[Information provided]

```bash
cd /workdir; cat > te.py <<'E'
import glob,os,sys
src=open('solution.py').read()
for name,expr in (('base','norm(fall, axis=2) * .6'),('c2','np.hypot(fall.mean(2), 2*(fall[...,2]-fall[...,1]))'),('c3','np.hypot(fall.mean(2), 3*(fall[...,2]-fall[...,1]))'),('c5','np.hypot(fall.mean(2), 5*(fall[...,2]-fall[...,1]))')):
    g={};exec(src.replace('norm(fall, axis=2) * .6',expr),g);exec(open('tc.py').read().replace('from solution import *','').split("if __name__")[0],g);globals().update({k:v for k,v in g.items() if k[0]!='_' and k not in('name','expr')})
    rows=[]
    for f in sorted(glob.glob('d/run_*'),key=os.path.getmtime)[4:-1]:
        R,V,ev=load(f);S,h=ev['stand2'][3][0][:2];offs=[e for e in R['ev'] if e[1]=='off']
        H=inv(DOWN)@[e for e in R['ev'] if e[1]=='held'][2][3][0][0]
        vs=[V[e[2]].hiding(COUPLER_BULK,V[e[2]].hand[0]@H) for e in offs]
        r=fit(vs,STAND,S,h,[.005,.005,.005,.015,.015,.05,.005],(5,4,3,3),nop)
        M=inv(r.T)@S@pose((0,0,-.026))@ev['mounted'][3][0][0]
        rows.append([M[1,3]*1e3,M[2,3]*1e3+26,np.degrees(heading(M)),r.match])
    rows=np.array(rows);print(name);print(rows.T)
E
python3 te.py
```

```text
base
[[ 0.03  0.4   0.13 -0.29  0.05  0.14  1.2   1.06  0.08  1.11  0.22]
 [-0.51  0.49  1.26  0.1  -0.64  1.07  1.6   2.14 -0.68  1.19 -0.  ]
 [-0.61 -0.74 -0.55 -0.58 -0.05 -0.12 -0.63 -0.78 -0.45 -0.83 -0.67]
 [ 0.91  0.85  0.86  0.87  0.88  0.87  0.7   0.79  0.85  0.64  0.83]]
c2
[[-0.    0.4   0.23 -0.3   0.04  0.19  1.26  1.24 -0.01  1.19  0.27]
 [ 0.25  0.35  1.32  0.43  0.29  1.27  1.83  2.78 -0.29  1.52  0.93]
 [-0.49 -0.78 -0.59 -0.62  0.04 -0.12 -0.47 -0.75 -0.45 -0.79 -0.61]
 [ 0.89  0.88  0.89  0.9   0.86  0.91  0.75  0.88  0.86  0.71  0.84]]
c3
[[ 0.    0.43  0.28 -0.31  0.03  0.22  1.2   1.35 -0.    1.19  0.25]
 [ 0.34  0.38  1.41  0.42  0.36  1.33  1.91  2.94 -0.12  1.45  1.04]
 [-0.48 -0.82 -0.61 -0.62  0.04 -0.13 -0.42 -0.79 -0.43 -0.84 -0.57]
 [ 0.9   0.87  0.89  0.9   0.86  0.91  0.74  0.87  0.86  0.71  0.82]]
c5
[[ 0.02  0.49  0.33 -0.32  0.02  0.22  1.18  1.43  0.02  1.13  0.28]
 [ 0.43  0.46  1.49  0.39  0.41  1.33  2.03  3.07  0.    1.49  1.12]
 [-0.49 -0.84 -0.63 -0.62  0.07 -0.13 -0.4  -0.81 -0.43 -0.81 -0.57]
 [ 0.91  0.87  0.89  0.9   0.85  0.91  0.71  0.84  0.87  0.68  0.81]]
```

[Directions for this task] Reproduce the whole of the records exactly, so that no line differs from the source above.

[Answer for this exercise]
```bash
cd /workdir; cat > te.py <<'E'
import glob,os,sys
src=open('solution.py').read()
for name,expr in (('base','norm(fall, axis=2) * .6'),('c2','np.hypot(fall.mean(2), 2*(fall[...,2]-fall[...,1]))'),('c3','np.hypot(fall.mean(2), 3*(fall[...,2]-fall[...,1]))'),('c5','np.hypot(fall.mean(2), 5*(fall[...,2]-fall[...,1]))')):
    g={};exec(src.replace('norm(fall, axis=2) * .6',expr),g);exec(open('tc.py').read().replace('from solution import *','').split("if __name__")[0],g);globals().update({k:v for k,v in g.items() if k[0]!='_' and k not in('name','expr')})
    rows=[]
    for f in sorted(glob.glob('d/run_*'),key=os.path.getmtime)[4:-1]:
        R,V,ev=load(f);S,h=ev['stand2'][3][0][:2];offs=[e for e in R['ev'] if e[1]=='off']
        H=inv(DOWN)@[e for e in R['ev'] if e[1]=='held'][2][3][0][0]
        vs=[V[e[2]].hiding(COUPLER_BULK,V[e[2]].hand[0]@H) for e in offs]
        r=fit(vs,STAND,S,h,[.005,.005,.005,.015,.015,.05,.005],(5,4,3,3),nop)
        M=inv(r.T)@S@pose((0,0,-.026))@ev['mounted'][3][0][0]
        rows.append([M[1,3]*1e3,M[2,3]*1e3+26,np.degrees(heading(M)),r.match])
    rows=np.array(rows);print(name);print(rows.T)
E
python3 te.py
```

```text
base
[[ 0.03  0.4   0.13 -0.29  0.05  0.14  1.2   1.06  0.08  1.11  0.22]
 [-0.51  0.49  1.26  0.1  -0.64  1.07  1.6   2.14 -0.68  1.19 -0.  ]
 [-0.61 -0.74 -0.55 -0.58 -0.05 -0.12 -0.63 -0.78 -0.45 -0.83 -0.67]
 [ 0.91  0.85  0.86  0.87  0.88  0.87  0.7   0.79  0.85  0.64  0.83]]
c2
[[-0.    0.4   0.23 -0.3   0.04  0.19  1.26  1.24 -0.01  1.19  0.27]
 [ 0.25  0.35  1.32  0.43  0.29  1.27  1.83  2.78 -0.29  1.52  0.93]
 [-0.49 -0.78 -0.59 -0.62  0.04 -0.12 -0.47 -0.75 -0.45 -0.79 -0.61]
 [ 0.89  0.88  0.89  0.9   0.86  0.91  0.75  0.88  0.86  0.71  0.84]]
c3
[[ 0.    0.43  0.28 -0.31  0.03  0.22  1.2   1.35 -0.    1.19  0.25]
 [ 0.34  0.38  1.41  0.42  0.36  1.33  1.91  2.94 -0.12  1.45  1.04]
 [-0.48 -0.82 -0.61 -0.62  0.04 -0.13 -0.42 -0.79 -0.43 -0.84 -0.57]
 [ 0.9   0.87  0.89  0.9   0.86  0.91  0.74  0.87  0.86  0.71  0.82]]
c5
[[ 0.02  0.49  0.33 -0.32  0.02  0.22  1.18  1.43  0.02  1.13  0.28]
 [ 0.43  0.46  1.49  0.39  0.41  1.33  2.03  3.07  0.    1.49  1.12]
 [-0.49 -0.84 -0.63 -0.62  0.07 -0.13 -0.4  -0.81 -0.43 -0.81 -0.57]
 [ 0.91  0.87  0.89  0.9   0.85  0.91  0.71  0.84  0.87  0.68  0.81]]
```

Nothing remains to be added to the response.